Гринька завел велосипед под навес, приткнул к мотоциклу. На повторное маманино «ну!» отмахнулся:
– Идите вы все...
– Это еще что?! – построжала Филаретовна и стала спускаться по ступеням.
Катька тоже возмутилась:
– Ты эт чо?!
– Видел кого? Что сказали? Ну? – Подошла к сыну, строго глянула в лицо, по запыленному лицу – вилюжины от стекавшего пота. – Что Митрясов-то? А Илья Егорыч что? Был у них?
– У Митрясовых замок... А Илья Егорыч в бане моется. Обещал прийти.
– Ну-ну, – чуток успокоилась Филаретовна. – Отца-то видел?
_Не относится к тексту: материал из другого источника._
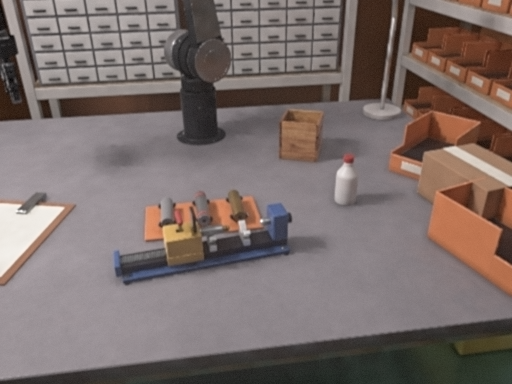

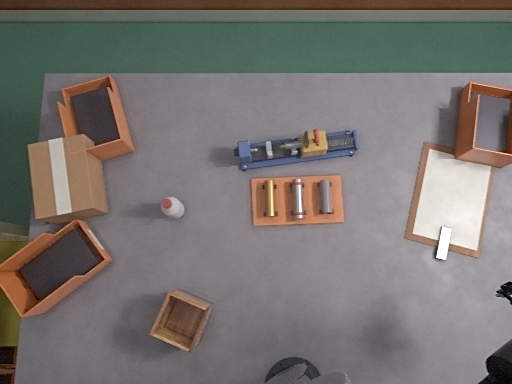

– В сельсовете все... И рыбинспектор... А Авдеич опять без сознания!
– Кричать-то не след, сынок. – Филаретовна усиленно крепилась, делала вид, что все это пустяшные тревоги, но лицо ее твердело, а глаза сделались словно бы без зрачков – мутно-голубые, мутно-белые.
Оня, так и не поднявшаяся со ступенек, косо, исподлобья глянула на брата:
– Иди умойся, слезомой...
Гринька в отчаянии затряс над головой кулаками:
– Да идите, идите вы!.. В школу мне! Как я в школу теперь?!
– Ты чо? – притворно удивилась Катька. – Ножками, ножками...
– Тю-тю моя школа! Посадят нас с папанькой. – Он бросился матери на грудь, заплакал.
– Не мели, дурной, – погладила его по голове Филаретовна.
Он со злостью откачнулся от нее:
– Не мели, да? Не мели? Это ты, маманя, не мели!
У Филаретовны высокие брови еще выше полезли от изумления: да Гринька ли был перед ней? Ее ли тихоня? И увидела злой оскал его зубов с пузырьками пены, точь-в-точь как у отца, когда тот взбесится.
– Что, маманя, уставилась? Не нравится?!
– Да ты чо, Гринь? – всполошилась Катька.
– Пошли вы!..
И тут важеватая, покойная Филаретовна треснула сына по щеке. И тотчас опомнилась, обхватила, обняла Гринькину голову, прижала к груди:
– Господи... Да что ж это...
– Ты чо на мать-то, что матери тыкаешь? – Катька силилась сбить конфликт, подставляла себя под Гринькины выкрики, под Филаретовнину растерянность и вспышку.
Гринька вырвался от матери, мимо Они поднялся на веранду и, присев к столу, головой упал на согнутую в локте руку.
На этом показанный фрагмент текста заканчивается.